Daniel uses gene editing technologies to study the roles of genes in disease processes
Daniel is working on a collaborative project which aims to conduct large scale saturation mutagenesis screens in a large number of genes relevant to cancer and developmental disorders. It is hoped that these screens will be able to assign functions to genetic variants that are currently of unknown significance. Greater understanding of the role of such variants will allow more accurate prediction of genetic susceptibility to diseases, treatments more tailored to the individual patient and better assessment of disease prognosis. The Saturation Genome Editing (SGE) project involves several faculty groups as well as multiple teams within Cellular Operations. A pilot phase of the project is currently on-going which once complete, will lay the ground work for the project to scale up to hundreds of screens and a wider roll-out across the institute.

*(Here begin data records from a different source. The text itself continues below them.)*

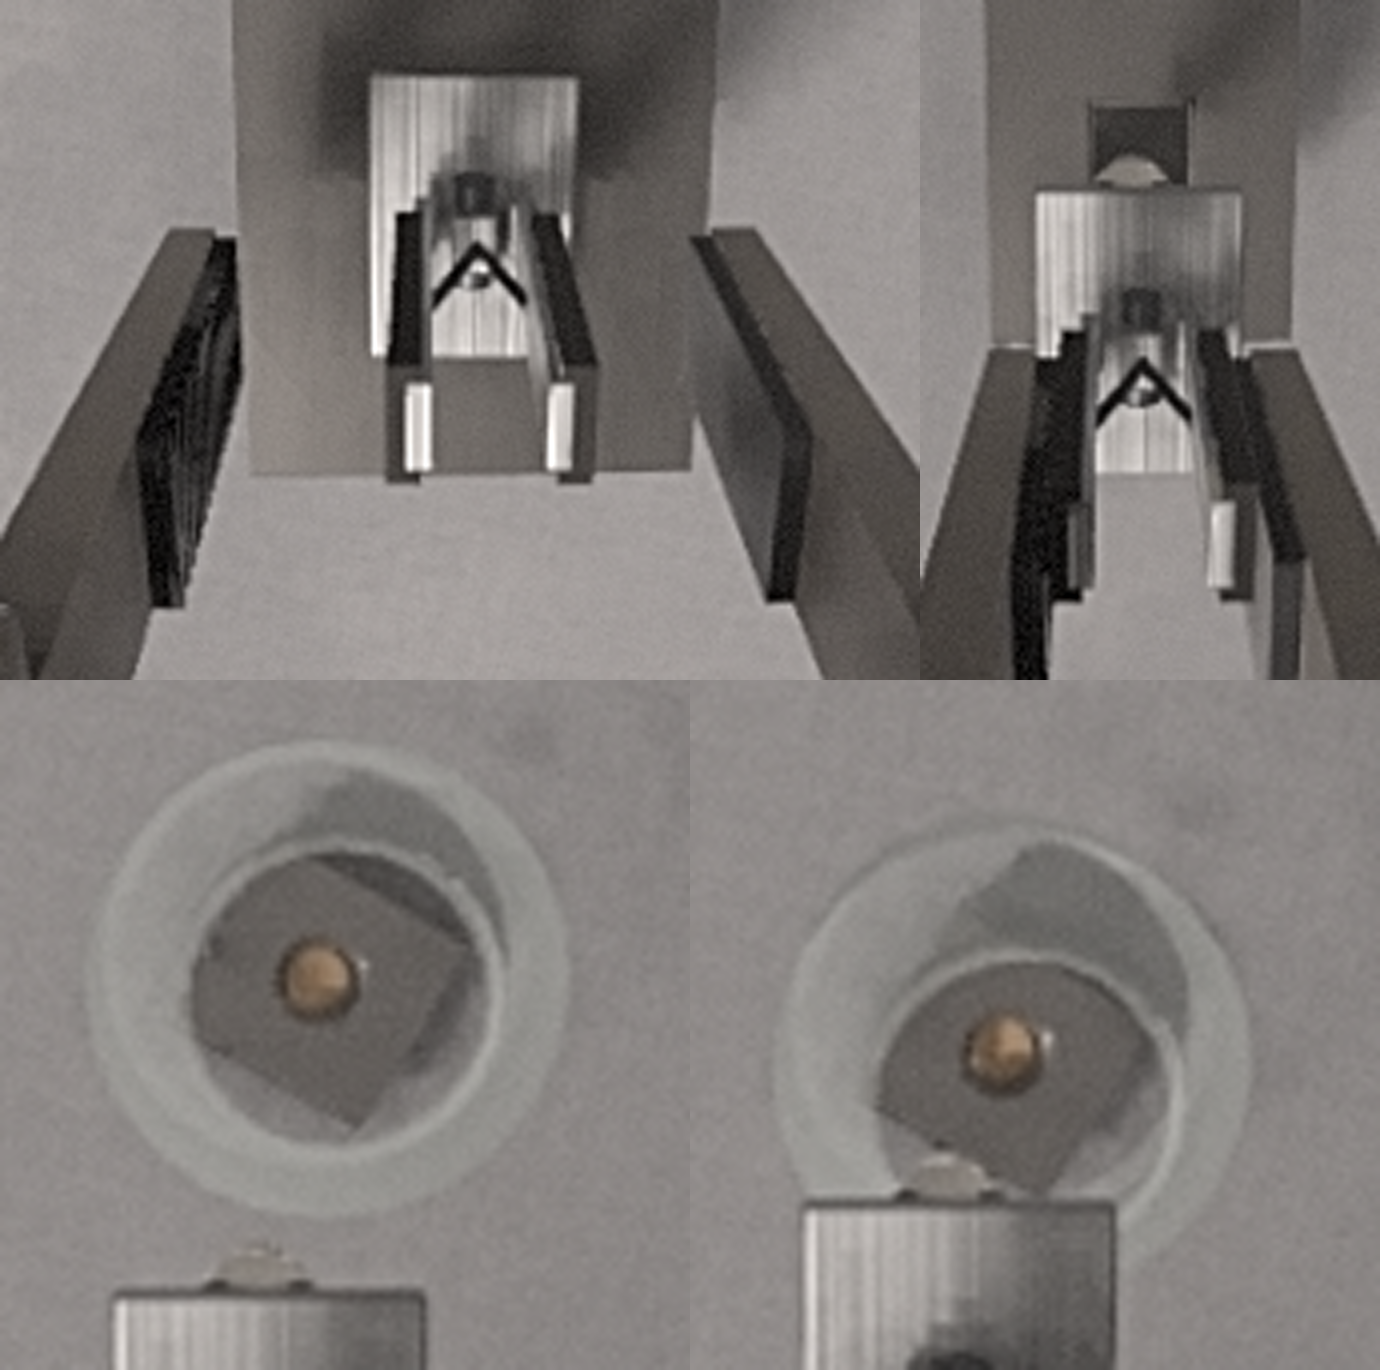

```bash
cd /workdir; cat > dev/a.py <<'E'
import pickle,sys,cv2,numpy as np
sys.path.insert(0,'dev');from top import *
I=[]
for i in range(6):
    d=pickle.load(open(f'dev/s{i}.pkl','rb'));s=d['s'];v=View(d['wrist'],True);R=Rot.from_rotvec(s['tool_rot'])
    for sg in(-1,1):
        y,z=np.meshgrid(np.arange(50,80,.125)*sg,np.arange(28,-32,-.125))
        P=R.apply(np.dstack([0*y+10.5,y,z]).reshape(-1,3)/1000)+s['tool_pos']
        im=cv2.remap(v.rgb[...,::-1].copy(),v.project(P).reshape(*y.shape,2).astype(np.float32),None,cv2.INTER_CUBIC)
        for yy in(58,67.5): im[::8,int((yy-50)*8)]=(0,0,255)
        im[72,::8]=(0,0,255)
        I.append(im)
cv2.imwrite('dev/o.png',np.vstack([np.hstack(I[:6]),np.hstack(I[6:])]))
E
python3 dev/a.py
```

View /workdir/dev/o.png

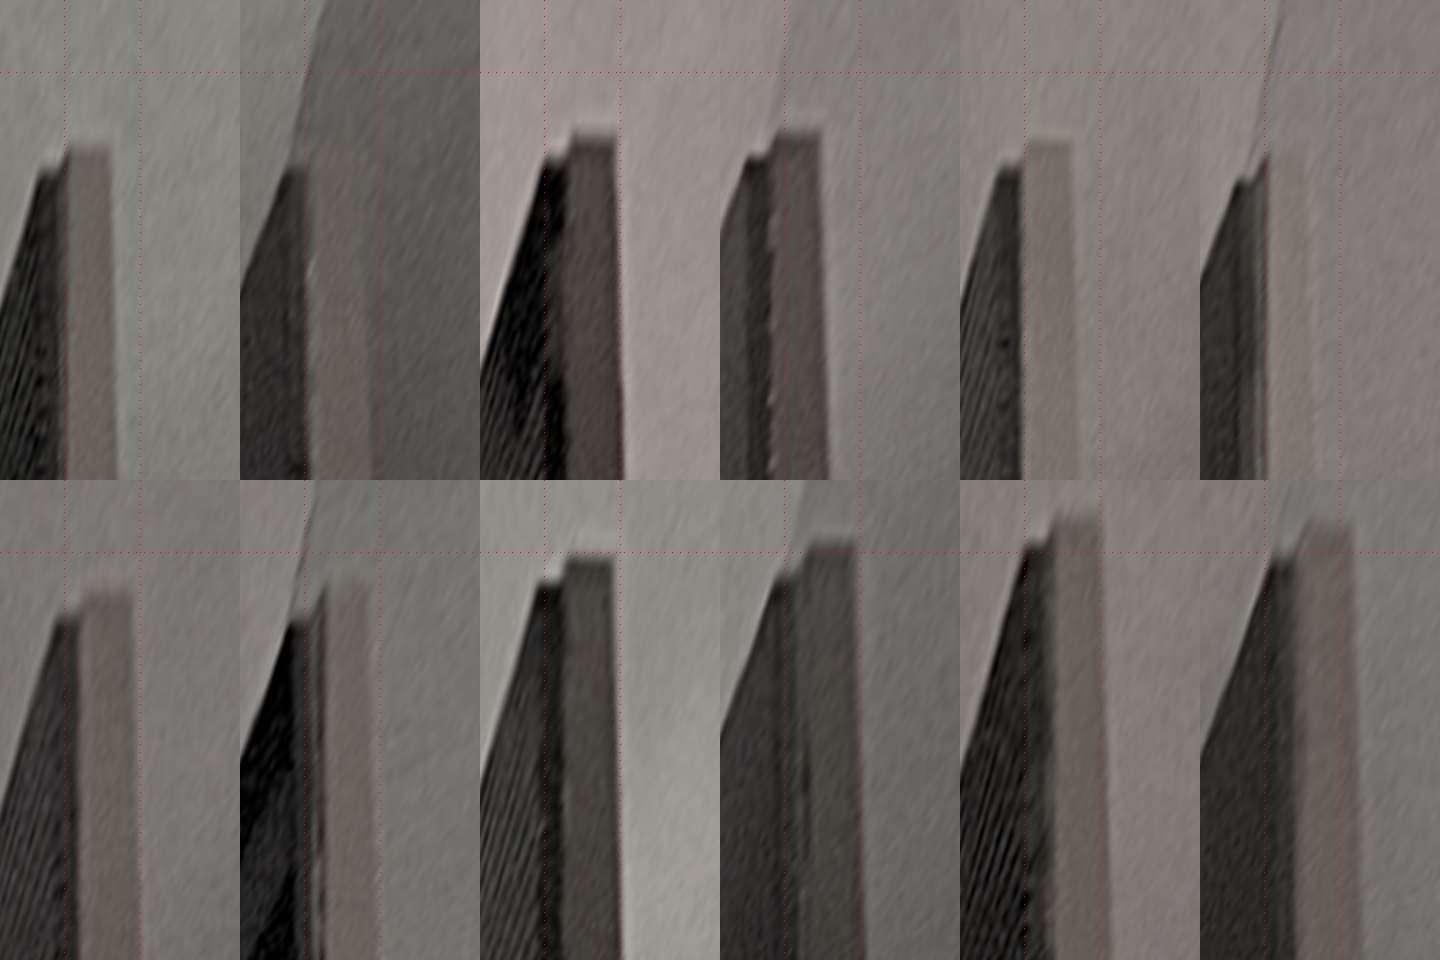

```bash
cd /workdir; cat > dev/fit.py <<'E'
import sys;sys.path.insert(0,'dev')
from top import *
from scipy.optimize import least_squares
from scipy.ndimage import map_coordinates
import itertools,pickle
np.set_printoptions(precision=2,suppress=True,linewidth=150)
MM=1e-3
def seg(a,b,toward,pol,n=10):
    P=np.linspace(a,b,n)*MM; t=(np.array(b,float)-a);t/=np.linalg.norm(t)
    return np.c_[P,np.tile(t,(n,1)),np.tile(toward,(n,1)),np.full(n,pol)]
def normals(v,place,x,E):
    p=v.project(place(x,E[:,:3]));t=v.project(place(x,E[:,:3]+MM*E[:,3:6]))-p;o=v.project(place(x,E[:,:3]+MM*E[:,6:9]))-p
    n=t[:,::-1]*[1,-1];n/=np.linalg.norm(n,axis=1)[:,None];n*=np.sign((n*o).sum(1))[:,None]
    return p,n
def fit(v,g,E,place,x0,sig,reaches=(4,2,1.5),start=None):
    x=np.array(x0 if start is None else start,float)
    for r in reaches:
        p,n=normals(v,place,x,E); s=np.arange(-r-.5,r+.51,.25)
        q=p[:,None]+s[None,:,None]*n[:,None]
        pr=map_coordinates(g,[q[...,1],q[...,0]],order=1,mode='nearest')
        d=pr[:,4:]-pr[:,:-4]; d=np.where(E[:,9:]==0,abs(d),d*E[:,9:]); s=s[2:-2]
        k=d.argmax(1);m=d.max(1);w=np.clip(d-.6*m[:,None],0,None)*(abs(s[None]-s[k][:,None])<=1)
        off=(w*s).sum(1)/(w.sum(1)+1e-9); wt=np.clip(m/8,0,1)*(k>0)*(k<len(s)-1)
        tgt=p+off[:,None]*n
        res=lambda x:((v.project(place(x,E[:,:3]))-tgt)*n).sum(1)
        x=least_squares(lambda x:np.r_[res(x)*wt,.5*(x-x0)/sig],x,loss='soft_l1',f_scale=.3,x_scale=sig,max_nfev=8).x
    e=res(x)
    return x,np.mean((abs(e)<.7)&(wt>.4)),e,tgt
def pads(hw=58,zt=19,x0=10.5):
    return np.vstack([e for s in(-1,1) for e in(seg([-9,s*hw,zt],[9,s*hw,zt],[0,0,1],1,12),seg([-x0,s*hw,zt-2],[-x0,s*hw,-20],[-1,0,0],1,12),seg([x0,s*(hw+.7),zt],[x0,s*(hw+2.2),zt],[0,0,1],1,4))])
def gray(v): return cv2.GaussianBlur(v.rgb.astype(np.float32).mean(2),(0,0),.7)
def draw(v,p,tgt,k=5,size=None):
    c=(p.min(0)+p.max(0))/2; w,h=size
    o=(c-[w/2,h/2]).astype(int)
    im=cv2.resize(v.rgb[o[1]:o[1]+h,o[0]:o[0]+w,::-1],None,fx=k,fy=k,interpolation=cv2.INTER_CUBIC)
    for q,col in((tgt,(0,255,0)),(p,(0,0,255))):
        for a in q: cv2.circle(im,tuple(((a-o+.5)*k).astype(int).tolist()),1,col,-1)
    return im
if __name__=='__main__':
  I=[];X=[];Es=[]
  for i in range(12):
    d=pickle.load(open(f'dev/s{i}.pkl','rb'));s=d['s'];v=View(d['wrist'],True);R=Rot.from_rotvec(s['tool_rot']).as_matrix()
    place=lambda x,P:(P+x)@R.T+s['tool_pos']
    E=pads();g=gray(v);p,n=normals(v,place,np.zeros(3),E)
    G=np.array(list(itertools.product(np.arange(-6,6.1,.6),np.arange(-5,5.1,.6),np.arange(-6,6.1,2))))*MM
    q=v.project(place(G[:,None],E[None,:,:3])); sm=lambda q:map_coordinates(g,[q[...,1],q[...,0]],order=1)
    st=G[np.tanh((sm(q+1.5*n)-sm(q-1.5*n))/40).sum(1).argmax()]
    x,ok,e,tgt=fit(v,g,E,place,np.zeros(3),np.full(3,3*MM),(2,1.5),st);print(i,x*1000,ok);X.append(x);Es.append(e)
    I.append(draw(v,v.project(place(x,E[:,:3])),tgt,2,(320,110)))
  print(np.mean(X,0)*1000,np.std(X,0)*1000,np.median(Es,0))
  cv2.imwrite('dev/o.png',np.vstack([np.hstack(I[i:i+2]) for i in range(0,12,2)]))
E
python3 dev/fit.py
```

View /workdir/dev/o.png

Daniel completed his PhD with Professor Richard Evans at the University of Leicester studying the role of purinergic neuro-muscular transmission in the control of vascular smooth muscle. He then completed a post-doctoral research project at GlaxoSmithKline where he characterised the electrophysiological effects of a novel model of traumatic brain injury. After several posts in industry Daniel developed an interest in gene editing while working on one of the earliest technologies in this field, prior to the advent of CRISPR/Cas9. Continuing in the field of genome engineering, he then took up a position as a Staff Scientist in Allan Bradley’s group at the Sanger Institute where he generated a murine model of a degenerative kidney disorder. This project focused on the humanisation of a number of genes forming part of the complement cascade and required large scale genome engineering experiments using sequential recombinase mediated cassette exchange. After a brief period in the Genome Engineering Team where he generated more models, Daniel moved to the Cellular and Gene Editing Research Team.